Hoje são 124 Estados-parte do TPI. Um número considerável, sem dúvida, mas longe de ser universal. Principalmente, estão ausentes uma série de potências, muitas delas desde o início, como China e Rússia. É também caso da maior potência militar do planeta, já que os EUA assinaram o Estatuto de Roma no ano 2000, mas, em 2002, abandonaram qualquer pretensão de ratificá-lo. Uma mistura do isolacionismo histórico do país com a euforia da Guerra ao Terror, que motivou a lei popularmente chamada de “Invasão de Haia”.
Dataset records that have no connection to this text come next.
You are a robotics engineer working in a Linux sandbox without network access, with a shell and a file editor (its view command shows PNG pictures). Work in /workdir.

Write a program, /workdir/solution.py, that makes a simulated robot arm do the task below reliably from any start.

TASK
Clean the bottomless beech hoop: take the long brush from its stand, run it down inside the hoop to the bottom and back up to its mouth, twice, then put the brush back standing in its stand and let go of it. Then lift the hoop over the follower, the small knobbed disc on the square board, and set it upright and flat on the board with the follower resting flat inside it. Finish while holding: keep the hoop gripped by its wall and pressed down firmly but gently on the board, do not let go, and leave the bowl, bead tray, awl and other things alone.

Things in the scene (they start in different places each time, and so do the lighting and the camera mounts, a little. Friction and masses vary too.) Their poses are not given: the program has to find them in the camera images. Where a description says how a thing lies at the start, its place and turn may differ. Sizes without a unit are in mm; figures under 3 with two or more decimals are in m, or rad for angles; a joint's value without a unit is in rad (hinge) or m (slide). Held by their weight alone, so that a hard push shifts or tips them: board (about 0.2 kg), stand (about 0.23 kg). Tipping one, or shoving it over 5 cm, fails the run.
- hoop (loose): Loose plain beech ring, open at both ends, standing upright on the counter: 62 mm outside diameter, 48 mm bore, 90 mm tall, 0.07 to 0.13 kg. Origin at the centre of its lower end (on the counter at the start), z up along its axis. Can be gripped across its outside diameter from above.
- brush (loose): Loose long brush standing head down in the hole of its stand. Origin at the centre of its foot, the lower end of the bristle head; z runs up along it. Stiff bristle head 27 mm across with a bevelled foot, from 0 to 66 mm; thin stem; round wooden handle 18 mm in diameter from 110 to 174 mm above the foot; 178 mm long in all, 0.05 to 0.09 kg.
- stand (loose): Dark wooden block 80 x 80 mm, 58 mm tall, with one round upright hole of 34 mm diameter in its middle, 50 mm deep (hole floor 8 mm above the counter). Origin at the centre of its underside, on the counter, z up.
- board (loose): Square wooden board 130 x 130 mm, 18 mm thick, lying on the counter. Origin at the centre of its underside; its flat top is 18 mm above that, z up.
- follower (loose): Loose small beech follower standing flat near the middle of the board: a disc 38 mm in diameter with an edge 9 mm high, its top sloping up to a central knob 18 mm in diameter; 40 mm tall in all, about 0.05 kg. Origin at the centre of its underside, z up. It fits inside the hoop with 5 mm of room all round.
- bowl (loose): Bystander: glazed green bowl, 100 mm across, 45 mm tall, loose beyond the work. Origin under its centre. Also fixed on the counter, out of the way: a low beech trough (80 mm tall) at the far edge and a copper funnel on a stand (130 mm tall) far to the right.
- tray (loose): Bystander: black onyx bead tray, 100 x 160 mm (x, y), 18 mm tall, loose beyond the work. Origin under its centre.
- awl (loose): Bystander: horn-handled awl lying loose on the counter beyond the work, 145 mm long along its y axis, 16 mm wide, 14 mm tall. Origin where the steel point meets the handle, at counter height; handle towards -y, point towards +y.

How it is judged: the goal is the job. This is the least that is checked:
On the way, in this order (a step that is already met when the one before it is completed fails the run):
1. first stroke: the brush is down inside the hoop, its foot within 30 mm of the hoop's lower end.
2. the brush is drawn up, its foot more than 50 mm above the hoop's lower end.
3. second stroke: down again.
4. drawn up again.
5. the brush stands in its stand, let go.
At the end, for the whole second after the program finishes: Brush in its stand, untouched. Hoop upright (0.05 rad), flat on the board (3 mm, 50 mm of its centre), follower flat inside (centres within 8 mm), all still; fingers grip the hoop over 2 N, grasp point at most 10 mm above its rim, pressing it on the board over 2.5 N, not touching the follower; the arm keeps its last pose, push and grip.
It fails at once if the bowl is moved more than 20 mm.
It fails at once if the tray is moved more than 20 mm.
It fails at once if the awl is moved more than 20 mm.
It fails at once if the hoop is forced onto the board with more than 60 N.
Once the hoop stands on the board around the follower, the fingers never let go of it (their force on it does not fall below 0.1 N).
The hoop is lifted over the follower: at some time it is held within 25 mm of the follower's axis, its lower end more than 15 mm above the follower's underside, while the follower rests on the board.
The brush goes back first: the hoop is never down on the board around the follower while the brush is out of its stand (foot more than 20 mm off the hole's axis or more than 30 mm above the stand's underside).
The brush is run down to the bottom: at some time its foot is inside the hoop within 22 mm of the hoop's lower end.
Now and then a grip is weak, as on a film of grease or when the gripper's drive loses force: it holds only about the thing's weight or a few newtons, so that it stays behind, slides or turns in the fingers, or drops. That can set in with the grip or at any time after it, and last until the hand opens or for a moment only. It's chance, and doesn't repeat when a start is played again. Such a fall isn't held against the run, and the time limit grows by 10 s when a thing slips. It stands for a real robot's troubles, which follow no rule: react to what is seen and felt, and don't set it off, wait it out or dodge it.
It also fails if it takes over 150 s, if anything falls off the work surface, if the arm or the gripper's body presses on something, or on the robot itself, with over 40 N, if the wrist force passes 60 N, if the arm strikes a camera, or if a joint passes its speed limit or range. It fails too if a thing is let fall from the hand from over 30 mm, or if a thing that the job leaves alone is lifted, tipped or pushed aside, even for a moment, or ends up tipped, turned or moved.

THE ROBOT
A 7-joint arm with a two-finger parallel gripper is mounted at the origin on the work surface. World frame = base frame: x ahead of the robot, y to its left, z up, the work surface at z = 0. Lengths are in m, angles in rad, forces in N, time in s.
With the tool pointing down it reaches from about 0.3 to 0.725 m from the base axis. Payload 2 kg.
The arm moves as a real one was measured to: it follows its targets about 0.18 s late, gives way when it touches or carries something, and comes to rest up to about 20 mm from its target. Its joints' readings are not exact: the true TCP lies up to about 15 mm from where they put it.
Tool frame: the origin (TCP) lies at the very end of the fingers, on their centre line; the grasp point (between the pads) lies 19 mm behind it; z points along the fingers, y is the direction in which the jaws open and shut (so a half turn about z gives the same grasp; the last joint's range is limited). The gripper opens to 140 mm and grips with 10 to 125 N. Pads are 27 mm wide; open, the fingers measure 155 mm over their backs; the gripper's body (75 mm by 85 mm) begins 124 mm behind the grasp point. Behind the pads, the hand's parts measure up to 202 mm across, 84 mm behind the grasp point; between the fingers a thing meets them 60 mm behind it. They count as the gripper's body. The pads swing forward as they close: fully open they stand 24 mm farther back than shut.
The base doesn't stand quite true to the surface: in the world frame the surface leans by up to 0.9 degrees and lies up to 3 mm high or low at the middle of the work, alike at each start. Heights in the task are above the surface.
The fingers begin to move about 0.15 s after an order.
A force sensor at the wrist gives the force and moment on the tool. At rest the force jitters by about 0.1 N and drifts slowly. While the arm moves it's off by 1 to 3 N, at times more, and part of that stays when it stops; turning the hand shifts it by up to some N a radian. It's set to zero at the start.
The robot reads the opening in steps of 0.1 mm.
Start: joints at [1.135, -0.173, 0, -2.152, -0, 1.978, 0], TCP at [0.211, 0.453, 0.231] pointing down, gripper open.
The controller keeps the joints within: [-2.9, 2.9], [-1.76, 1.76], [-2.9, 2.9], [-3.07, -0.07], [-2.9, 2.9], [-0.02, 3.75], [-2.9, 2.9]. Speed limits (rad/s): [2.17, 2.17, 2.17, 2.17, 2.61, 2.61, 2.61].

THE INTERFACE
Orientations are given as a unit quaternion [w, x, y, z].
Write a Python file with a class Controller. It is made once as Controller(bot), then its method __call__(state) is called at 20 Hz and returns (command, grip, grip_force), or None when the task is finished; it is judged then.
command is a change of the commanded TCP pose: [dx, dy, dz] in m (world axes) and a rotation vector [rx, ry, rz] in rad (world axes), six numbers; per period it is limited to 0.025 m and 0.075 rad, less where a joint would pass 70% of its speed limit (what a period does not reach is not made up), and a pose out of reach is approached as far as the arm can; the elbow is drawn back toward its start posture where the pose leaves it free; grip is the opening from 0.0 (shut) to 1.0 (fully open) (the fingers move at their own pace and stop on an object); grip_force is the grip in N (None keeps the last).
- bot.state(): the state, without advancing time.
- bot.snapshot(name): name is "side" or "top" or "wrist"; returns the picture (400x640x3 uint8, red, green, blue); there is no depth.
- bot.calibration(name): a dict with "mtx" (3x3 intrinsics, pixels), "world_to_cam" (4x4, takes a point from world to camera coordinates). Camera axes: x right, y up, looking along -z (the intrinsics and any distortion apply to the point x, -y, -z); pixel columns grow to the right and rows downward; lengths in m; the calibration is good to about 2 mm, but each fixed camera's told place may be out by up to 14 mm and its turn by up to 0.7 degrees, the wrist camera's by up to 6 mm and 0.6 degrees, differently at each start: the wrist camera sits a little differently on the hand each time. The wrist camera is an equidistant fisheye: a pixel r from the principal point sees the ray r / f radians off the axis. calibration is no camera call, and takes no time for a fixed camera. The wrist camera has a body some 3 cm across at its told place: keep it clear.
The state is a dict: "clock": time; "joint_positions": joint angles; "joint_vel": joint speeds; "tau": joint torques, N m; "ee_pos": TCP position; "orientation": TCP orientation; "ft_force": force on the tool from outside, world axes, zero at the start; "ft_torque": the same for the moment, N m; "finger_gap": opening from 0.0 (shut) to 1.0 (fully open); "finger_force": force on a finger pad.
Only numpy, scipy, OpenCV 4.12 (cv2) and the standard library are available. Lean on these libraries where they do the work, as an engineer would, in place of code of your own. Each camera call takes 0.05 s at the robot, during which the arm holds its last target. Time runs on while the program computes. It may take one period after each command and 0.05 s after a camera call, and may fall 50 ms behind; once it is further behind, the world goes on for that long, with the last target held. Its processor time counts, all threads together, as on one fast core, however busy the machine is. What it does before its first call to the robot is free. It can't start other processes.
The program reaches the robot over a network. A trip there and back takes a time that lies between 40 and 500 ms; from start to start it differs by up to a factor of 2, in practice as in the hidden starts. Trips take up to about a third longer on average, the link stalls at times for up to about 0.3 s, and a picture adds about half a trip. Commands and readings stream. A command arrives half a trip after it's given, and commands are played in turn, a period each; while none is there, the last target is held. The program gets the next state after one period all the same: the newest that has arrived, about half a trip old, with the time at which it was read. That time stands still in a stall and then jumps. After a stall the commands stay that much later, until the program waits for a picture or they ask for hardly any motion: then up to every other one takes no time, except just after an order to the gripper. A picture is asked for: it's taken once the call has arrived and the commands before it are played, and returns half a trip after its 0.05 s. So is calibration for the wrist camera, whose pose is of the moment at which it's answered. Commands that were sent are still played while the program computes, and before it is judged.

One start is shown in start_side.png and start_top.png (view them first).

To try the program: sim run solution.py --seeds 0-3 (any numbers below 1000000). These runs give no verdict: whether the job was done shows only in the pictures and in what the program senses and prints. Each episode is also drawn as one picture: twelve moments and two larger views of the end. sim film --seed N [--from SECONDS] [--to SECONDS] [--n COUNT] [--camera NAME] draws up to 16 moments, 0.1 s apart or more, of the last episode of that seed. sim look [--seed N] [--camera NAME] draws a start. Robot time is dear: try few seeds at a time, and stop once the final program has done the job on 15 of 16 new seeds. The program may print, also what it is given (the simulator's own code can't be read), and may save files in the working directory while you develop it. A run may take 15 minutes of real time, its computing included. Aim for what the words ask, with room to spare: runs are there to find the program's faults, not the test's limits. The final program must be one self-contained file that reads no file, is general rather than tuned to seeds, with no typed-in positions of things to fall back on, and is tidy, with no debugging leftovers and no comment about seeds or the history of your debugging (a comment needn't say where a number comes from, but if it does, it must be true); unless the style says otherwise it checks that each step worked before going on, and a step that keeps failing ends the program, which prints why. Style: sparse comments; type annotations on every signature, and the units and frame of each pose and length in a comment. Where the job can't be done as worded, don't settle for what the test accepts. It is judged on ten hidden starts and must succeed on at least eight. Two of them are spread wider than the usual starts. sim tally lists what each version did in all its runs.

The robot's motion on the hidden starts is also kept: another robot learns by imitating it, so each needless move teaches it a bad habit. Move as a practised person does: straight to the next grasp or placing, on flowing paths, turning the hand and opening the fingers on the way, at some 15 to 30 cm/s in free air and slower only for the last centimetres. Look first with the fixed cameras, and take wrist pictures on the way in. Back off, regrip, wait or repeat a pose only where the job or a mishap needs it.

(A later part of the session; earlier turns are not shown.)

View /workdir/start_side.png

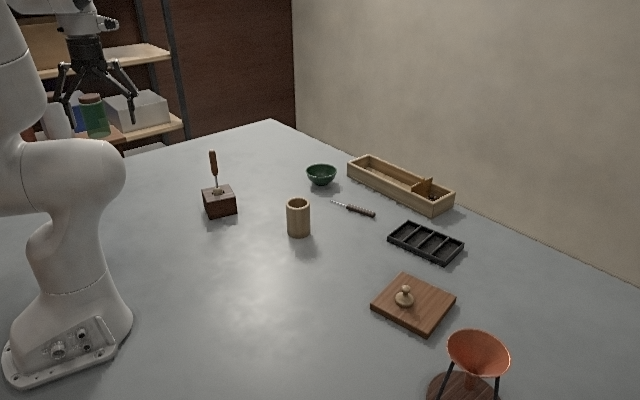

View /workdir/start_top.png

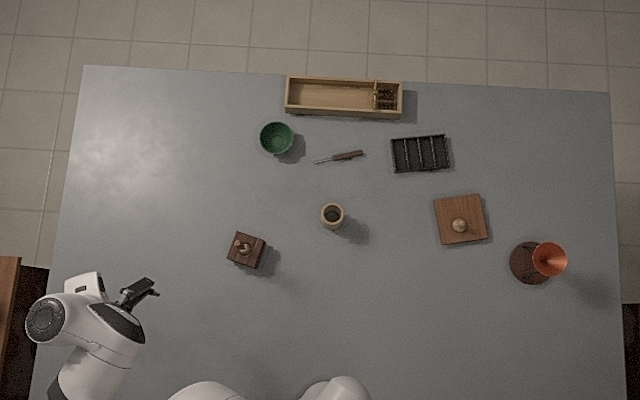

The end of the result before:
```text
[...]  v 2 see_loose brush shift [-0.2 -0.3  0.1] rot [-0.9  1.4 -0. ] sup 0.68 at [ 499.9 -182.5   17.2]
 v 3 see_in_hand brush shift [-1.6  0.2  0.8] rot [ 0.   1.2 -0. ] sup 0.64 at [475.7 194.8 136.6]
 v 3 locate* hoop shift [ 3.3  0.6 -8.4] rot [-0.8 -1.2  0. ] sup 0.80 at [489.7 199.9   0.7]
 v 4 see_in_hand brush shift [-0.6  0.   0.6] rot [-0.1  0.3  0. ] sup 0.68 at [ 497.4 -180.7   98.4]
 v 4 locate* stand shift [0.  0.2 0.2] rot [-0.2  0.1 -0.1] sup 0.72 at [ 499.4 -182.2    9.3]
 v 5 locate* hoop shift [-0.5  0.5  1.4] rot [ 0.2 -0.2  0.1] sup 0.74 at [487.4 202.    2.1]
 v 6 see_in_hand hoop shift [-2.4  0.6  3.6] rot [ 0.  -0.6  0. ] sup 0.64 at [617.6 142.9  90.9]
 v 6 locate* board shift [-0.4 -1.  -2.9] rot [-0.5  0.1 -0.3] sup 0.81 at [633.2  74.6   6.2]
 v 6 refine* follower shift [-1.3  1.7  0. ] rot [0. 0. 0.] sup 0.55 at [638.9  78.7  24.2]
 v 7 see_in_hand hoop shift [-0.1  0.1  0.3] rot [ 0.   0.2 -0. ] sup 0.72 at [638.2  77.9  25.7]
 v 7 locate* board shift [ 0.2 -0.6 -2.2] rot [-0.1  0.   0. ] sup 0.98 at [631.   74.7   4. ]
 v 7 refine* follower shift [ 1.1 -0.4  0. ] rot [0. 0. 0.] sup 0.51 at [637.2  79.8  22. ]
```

Assinada em agosto de 2002, essa lei autoriza o uso de “todos os meios necessários” para impedir que um cidadão dos EUA seja julgado em Haia. O TPI, desde sua fundação, basicamente julgou pessoas africanas, o que também gera críticas ao tribunal.
A triste realidade é que não existe um tribunal que julgue indivíduos e que tenha total representatividade e legitimidade internacional. O TPI é inconsistente, não tem poder de dissuasão e é refém da boa-vontade dos Estados e dos interesses desses Estados.
E simplesmente não é do interesse da Mongólia prender Vladimir Putin, assim como não seria do interesse da maioria dos outros países. A Mongólia tem profundas parcerias com a Rússia, é um país bem menor e possui uma fração do poder russo.
Dizer que a Mongólia deveria “fazer a coisa certa” e prender Putin por ser parte do TPI é, novamente, ingenuidade. Em um mundo em que quase metade dos países, incluindo algumas das maiores potências, sequer assumiram esse mesmo compromisso com o tribunal.
Nada disso significa dizer que Vladimir Putin não possui responsabilidade por uma guerra de agressão contra a Ucrânia. A situação reflete problema mais amplo do direito internacional, que é a frequente falta de critérios e de consequências diretas aos países.
Desafiar os interesses dos EUA traz mais prejuízo do que desafiar o TPI ou a Corte Internacional de Justiça. No fim, o TPI depende de uma vaga noção de autoridade moral em um mundo guiado pelo interesse em sua forma mais crua. A visita de Putin à Mongólia é só mais um exemplo.